Step 4 · Drain soaked dals and rice
Drain soaked dals and rice. Add to the cooker with turmeric and salt. Stir well to coat grains with spices.
Step 5 · Pour in 2
Pour in 2.5 cups water. Mix and close the lid. Pressure cook for 3 whistles on medium flame or simmer in handi till dals are soft and khichdi is creamy.
Step 6 · Let the pressure release naturally
Let the pressure release naturally. Open lid, fluff gently with a spoon. Garnish with fresh coriander leaves.

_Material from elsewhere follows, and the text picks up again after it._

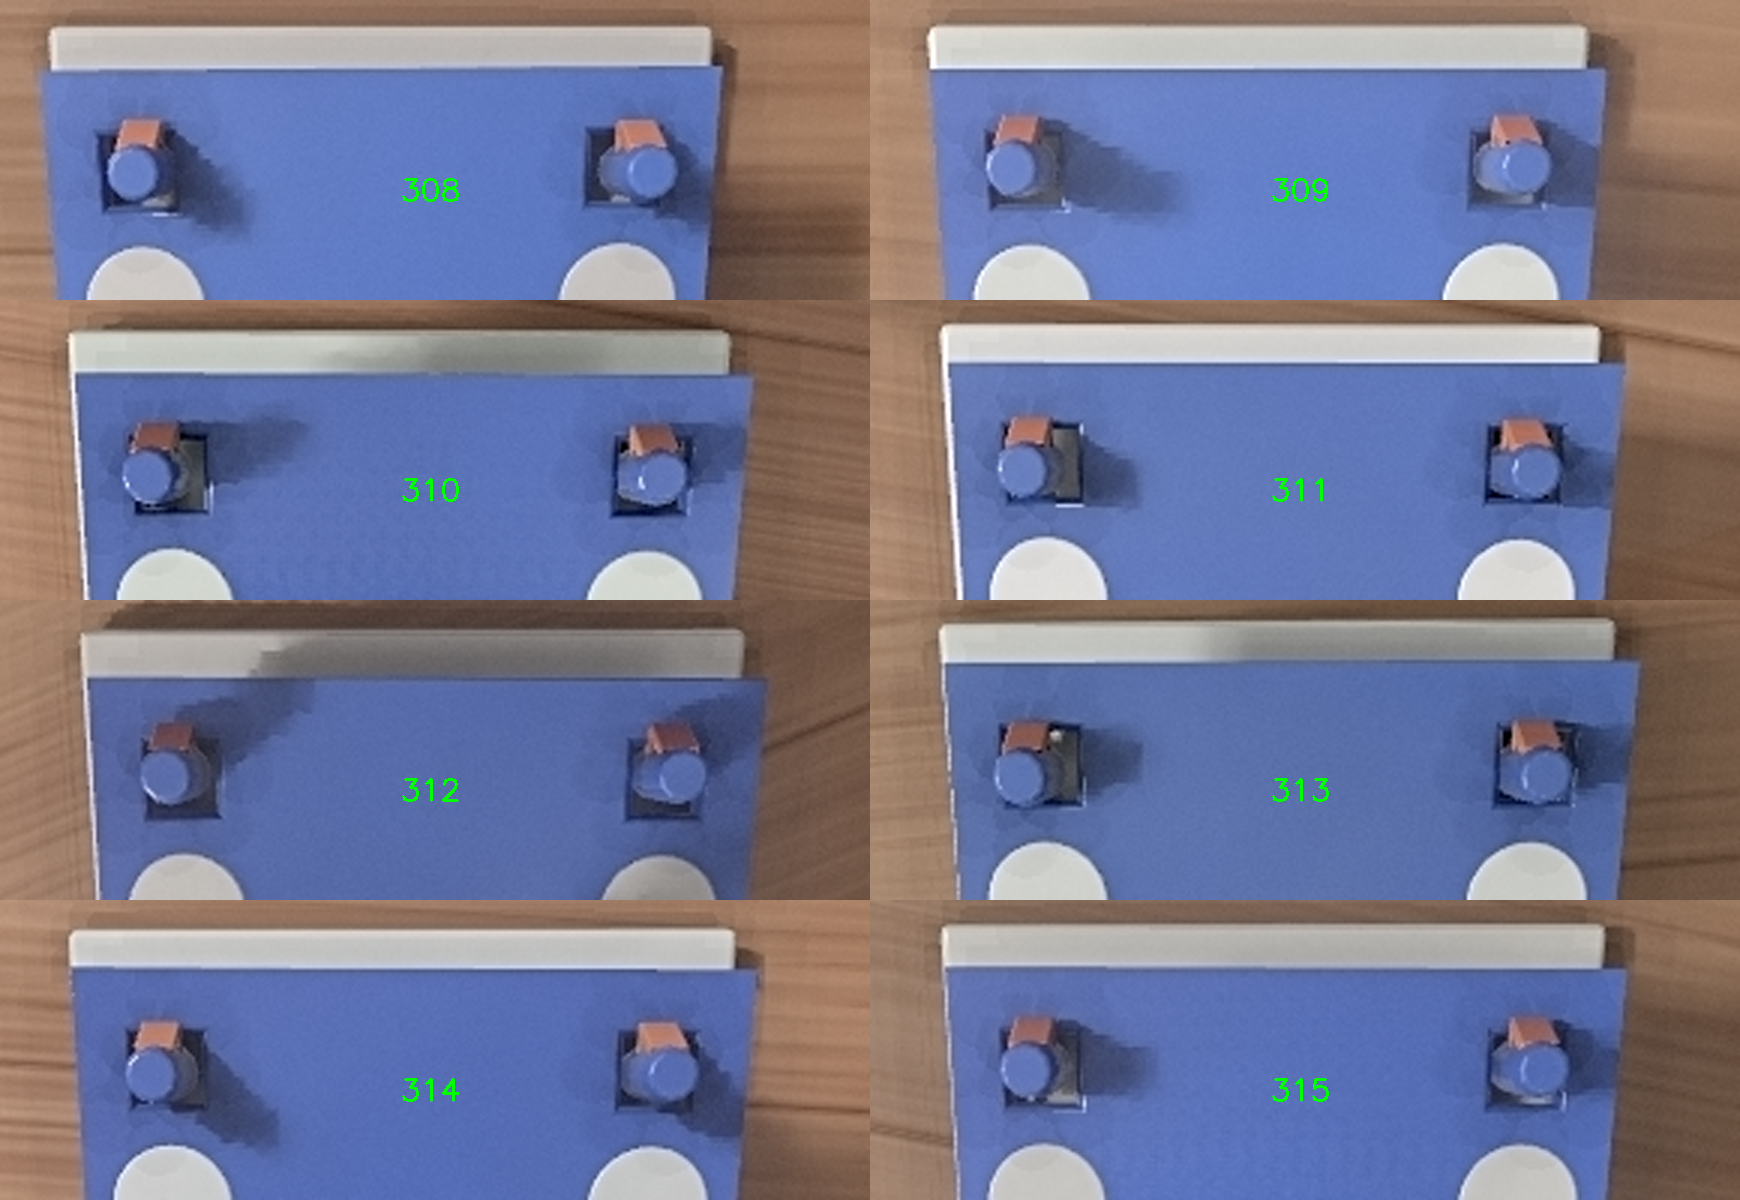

Why this recipe is healthy
This khichdi is a healthy vegetarian Indian lunch option because it combines whole lentils and rice, providing all essential amino acids. It is high in protein and fiber, which keeps you full longer and supports weight management. The use of ghee in moderation adds healthy fats without increasing calories significantly. It’s perfect for those seeking a nutritious, low-oil recipe with authentic Indian flavors.
A note on tradition
Chana and Urad Dal Khichdi holds a special place in North Indian cuisine, especially in Punjabi households. It is often prepared during winter festivals like Lohri, when hearty and warming dishes are preferred. Khichdi in various forms is a symbol of comfort food across India, valued for its simplicity, nourishment, and ability to suit all occasions, from daily meals to festival feasts.